Pero hay más: incluso cuando en El crimen de la calle Bordadores (1946) —que junto a La torre de los siete jorobados y Domingo de carnaval (1945) integra su trilogía criminal— Neville detiene la narración para mostrarnos un numero de la zarzuela Cuadros disolventes (1899), de Guillermo Perrin, Miguel de Palacios y Manuel Nieto, dicha pieza es el chotis «Con una falda de percal planchá», que tantas veces escuché entonar a mi madre, quien a su vez lo había aprendido de mi abuela.
Destacado por esa singularidad de su discurso entre el cine español de su tiempo, Neville es un autor, un auténtico cineasta y no un director profesional de películas. Por lo tanto, nada más lógico que su mirada obedezca siempre a las mismas obsesiones. Una de ellas es el Paseo de Coches de El Retiro. En el comienzo del flashback de El crimen de la calle Bordadores, lo retrata en la Plaza del Ángel Caído. Mi ciudad es de las pocas que levantan un monumento al Diablo. Pero no divaguemos: el maestro vuelve al mismo lugar en la primera secuencia de El baile (1959), todo un homenaje a Conchita Montes, la musa de su obra y de su vida. Sus descendientes dicen que uno de los espacios más felices de la infancia del realizador fue un palacete familiar en la localidad valenciana de Alfafar. Pero no hay duda de que su paraíso perdido fue ese Madrid de los albores del siglo XX, el de su infancia y el de mi abuela.

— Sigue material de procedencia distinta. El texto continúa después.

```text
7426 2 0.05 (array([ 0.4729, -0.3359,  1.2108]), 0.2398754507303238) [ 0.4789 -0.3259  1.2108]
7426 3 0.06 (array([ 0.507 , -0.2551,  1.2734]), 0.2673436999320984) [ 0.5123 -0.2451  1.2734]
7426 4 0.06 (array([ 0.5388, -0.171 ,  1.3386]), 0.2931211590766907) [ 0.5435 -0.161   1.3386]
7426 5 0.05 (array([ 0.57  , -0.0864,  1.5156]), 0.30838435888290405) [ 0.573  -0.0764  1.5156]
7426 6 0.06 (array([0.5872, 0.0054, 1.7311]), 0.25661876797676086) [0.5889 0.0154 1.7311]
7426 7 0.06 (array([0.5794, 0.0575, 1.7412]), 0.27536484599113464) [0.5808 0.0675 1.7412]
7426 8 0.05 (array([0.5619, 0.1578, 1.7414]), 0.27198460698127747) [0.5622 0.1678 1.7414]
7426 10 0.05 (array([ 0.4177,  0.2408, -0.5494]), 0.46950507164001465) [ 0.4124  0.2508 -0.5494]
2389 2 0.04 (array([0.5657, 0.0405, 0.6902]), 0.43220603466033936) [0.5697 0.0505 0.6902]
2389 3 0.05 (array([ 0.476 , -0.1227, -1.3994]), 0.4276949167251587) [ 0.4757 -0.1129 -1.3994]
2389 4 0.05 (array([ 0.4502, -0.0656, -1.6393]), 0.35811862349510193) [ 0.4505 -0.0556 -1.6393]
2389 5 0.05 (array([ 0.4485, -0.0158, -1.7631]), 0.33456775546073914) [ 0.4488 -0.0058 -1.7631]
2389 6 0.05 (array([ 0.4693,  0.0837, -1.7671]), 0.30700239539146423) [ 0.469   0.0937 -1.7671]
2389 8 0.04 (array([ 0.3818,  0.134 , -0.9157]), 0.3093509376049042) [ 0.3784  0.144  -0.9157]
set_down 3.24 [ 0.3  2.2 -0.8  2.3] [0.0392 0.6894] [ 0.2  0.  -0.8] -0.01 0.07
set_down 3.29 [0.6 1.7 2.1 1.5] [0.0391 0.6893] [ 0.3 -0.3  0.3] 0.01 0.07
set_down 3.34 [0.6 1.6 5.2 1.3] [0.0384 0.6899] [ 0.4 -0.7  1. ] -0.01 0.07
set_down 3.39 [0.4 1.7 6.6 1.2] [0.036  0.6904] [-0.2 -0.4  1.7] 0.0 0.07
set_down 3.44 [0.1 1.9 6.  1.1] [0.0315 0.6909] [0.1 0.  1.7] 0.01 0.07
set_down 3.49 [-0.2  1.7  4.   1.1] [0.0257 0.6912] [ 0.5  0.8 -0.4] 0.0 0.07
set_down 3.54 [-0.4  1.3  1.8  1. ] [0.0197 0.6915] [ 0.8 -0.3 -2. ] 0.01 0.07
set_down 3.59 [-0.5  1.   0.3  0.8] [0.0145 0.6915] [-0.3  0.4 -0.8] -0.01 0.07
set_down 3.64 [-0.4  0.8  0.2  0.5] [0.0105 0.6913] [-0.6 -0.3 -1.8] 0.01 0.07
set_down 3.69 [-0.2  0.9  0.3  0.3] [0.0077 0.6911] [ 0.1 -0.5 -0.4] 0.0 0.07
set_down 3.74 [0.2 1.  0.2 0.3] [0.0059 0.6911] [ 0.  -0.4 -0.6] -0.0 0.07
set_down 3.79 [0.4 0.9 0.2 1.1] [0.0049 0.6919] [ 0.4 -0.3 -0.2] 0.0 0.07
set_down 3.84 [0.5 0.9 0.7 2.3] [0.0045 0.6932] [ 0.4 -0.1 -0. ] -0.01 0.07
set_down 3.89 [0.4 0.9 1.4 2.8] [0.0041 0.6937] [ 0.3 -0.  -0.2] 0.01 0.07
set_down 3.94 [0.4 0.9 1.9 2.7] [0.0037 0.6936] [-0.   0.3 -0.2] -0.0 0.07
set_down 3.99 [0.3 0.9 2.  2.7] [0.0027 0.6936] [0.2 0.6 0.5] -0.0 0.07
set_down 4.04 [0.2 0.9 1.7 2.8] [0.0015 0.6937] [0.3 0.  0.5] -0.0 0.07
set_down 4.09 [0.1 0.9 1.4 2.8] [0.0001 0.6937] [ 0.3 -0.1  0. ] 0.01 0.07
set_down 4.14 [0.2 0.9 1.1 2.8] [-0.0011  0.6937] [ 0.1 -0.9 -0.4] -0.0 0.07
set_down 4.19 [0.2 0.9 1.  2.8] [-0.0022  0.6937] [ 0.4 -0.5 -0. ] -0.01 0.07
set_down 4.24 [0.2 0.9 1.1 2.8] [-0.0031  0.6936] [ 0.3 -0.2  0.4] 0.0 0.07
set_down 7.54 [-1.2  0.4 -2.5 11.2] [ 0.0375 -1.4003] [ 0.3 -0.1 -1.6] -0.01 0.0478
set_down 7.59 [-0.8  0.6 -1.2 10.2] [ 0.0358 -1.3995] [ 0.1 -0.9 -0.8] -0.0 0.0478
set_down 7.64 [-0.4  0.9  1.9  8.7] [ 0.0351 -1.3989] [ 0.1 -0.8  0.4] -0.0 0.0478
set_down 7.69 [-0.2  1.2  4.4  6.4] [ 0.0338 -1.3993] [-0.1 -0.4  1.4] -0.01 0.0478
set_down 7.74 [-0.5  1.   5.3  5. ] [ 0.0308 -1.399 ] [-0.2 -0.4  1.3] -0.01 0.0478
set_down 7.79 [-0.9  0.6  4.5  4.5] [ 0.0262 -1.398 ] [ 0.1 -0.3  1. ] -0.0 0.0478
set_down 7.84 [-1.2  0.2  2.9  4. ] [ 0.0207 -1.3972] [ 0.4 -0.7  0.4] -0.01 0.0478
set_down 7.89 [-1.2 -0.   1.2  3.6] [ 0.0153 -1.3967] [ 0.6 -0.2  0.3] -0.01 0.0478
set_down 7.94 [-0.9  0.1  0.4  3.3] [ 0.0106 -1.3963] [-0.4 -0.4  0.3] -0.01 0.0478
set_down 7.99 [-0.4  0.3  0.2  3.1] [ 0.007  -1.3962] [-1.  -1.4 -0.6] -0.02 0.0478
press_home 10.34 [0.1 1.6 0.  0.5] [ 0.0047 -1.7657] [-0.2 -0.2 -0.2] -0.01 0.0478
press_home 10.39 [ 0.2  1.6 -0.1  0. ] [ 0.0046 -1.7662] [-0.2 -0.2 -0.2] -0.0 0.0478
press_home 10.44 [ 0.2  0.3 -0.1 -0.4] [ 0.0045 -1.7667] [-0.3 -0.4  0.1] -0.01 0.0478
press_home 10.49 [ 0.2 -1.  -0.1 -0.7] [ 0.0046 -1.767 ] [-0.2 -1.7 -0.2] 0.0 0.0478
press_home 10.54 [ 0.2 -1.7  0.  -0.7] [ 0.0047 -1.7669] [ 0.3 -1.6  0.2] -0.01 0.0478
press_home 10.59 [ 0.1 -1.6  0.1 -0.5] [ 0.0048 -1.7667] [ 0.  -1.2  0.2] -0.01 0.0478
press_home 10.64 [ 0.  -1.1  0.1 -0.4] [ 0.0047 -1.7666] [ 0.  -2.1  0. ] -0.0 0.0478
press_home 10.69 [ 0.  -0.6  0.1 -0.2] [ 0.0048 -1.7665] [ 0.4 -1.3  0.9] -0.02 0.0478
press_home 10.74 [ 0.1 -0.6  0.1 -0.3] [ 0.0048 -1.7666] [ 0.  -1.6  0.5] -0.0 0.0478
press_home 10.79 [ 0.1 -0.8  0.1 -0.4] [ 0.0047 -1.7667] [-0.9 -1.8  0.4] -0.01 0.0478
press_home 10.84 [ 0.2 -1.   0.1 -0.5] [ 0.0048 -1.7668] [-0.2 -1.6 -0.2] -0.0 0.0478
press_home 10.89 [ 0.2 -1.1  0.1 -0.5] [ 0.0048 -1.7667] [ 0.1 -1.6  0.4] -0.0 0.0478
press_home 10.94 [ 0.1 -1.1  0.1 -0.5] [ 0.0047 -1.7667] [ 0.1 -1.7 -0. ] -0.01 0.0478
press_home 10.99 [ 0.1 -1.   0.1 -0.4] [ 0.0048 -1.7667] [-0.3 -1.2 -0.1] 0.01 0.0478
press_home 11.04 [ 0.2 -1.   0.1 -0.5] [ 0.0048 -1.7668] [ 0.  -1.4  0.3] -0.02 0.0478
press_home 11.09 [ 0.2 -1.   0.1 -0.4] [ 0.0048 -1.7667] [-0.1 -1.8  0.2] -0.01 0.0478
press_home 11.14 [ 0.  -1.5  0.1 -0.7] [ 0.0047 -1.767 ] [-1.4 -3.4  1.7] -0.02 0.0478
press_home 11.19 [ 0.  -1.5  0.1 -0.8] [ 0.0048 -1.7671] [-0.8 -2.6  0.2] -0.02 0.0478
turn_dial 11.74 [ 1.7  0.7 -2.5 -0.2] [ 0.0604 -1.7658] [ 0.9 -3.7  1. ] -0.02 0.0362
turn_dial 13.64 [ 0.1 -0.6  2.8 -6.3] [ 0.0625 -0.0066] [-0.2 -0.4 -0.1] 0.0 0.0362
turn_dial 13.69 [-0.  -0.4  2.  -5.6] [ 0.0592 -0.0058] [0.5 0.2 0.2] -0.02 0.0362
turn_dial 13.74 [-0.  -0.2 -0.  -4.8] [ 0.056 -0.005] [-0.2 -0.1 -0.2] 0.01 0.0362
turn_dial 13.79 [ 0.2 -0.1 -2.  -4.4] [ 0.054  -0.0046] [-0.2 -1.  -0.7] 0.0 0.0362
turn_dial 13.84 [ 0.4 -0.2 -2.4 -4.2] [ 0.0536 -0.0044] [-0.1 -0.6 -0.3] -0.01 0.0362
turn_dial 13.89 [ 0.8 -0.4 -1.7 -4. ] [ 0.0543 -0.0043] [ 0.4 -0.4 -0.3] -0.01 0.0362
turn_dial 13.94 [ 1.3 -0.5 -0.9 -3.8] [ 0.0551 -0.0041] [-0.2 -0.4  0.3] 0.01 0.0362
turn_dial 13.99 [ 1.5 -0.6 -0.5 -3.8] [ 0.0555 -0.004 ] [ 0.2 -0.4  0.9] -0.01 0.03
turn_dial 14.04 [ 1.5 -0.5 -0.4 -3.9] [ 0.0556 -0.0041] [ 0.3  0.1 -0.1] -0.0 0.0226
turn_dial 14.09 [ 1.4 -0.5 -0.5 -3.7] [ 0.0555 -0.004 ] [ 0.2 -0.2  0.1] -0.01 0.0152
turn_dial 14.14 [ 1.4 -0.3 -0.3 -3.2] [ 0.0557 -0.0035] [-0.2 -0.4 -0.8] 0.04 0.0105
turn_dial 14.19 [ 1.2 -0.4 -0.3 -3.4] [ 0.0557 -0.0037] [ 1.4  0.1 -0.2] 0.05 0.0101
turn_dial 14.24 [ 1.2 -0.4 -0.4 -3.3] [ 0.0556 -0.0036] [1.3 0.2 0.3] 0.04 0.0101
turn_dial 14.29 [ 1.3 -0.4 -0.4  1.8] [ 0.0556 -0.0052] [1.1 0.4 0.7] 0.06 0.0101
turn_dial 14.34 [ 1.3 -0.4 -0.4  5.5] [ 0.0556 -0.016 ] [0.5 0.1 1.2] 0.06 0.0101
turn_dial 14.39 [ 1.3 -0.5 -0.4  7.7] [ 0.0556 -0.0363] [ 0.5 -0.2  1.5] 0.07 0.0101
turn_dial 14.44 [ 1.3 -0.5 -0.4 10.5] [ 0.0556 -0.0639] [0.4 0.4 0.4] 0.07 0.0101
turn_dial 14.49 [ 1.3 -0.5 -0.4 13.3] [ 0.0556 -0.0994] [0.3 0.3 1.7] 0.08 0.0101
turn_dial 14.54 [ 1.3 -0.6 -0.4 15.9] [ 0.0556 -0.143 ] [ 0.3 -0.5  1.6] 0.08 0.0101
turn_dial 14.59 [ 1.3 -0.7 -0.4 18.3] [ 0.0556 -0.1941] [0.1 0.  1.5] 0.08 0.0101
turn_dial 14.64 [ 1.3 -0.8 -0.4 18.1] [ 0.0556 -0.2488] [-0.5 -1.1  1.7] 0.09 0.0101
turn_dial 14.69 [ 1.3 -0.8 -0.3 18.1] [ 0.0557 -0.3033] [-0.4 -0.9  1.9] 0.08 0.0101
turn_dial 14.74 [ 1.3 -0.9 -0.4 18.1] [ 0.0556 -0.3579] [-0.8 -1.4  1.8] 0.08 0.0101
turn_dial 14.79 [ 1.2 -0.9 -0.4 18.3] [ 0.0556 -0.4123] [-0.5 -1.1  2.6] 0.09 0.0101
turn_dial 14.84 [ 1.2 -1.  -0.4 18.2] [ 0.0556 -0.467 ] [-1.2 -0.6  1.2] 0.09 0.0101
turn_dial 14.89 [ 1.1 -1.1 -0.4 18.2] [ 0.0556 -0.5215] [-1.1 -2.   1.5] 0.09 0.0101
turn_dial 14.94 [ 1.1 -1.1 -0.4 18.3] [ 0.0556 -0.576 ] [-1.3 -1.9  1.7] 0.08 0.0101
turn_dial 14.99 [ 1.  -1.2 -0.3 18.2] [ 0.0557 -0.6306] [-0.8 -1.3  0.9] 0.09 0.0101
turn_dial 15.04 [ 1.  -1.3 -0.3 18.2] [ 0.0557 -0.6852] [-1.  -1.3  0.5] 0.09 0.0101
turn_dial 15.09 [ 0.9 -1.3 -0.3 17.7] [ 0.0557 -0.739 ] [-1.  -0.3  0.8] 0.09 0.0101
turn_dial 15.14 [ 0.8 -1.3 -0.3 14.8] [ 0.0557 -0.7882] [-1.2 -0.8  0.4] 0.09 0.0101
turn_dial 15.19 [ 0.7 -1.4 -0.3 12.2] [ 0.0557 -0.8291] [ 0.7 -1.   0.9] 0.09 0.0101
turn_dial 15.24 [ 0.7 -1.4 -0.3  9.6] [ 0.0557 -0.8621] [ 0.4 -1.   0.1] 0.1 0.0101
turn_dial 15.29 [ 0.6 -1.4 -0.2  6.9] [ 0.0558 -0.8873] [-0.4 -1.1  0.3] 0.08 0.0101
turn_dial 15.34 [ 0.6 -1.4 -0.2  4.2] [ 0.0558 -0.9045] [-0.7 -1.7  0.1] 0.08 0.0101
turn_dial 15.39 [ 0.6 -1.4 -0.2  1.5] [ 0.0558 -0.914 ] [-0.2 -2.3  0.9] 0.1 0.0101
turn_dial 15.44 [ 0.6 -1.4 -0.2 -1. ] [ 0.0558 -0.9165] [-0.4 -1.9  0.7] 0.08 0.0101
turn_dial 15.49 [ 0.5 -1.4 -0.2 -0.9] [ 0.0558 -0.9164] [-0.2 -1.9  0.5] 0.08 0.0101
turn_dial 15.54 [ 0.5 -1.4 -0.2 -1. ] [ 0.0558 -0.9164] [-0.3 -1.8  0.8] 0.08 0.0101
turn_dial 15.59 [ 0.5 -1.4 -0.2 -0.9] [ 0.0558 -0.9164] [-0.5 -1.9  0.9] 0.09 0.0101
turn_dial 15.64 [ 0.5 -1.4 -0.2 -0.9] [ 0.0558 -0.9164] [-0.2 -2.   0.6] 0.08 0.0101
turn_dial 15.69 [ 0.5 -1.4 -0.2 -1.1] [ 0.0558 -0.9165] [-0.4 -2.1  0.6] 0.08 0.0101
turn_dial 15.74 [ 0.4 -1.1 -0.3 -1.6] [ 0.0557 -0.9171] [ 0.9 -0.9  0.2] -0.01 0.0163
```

Ese Madrid, tan castizo como la Plaza de Ramales y la calle de Fernando VII mostradas en las contadas secuencias de exteriores de El baile; ese Madrid del Paseo de la Virgen del Puerto de La torre de los siete jorobados o incluso el del Parque del Oeste sobre el que discurren los créditos de Mi calle (1960), también es universal. Sin ir más lejos, el baile del Parque de La Bombilla de El crimen de la calle Bordadores bien podría ser uno de los mostrados por el realismo poético francés de los años 30. Y esos serenos gallegos —en mi infancia solían ser asturianos—, también de El crimen de la calle Bordadores, se antojan los gendarmes mostrados por Robert Florey en Doble asesinato en la calle Morgue (1932). Y es universal, por supuesto, ese capricho del destino que determinará la infelicidad del matrimonio de Mercedes en La vida en un hilo (1945), la obra maestra absoluta de nuestro cineasta.
Asimismo, es asombroso que esa ambivalencia entre lo universal y lo castizo del cine de Neville sea extensible a esa distancia que en lo temporal separa a lo pretérito de lo eterno. Deliciosamente nostálgico, el cineasta siempre dirigió su mirada al tiempo perdido. Mi calle es la evocación del paso de los primeros cincuenta años del siglo XX a través de una vía imprecisa de La Latina, El baile una comedia sobre un amor que se mantiene incólume frente al discurrir de los días y El último caballo (1950) todo un homenaje a un mundo en extinción: el arma de caballería.
Esa tendencia a lo pasado hace que en sus cintas haya algo que es eterno. Para empezar, la belleza de Conchita Montes —uno de los pilares del cine de Neville y una de las actrices más irónicas de toda la historia de nuestra pantalla— es, junto a la de María Rosa Salgado, una de las pocas que también aplaude el canon de nuestros días. Nada que ver con esas mujeres, que hoy se nos antojan tan antiguas, que poblaban la pantalla española de la época. La secuencia de la mascarada de Domingo de carnaval, en que Conchita esconde sus ojos tras un antifaz, es de antología.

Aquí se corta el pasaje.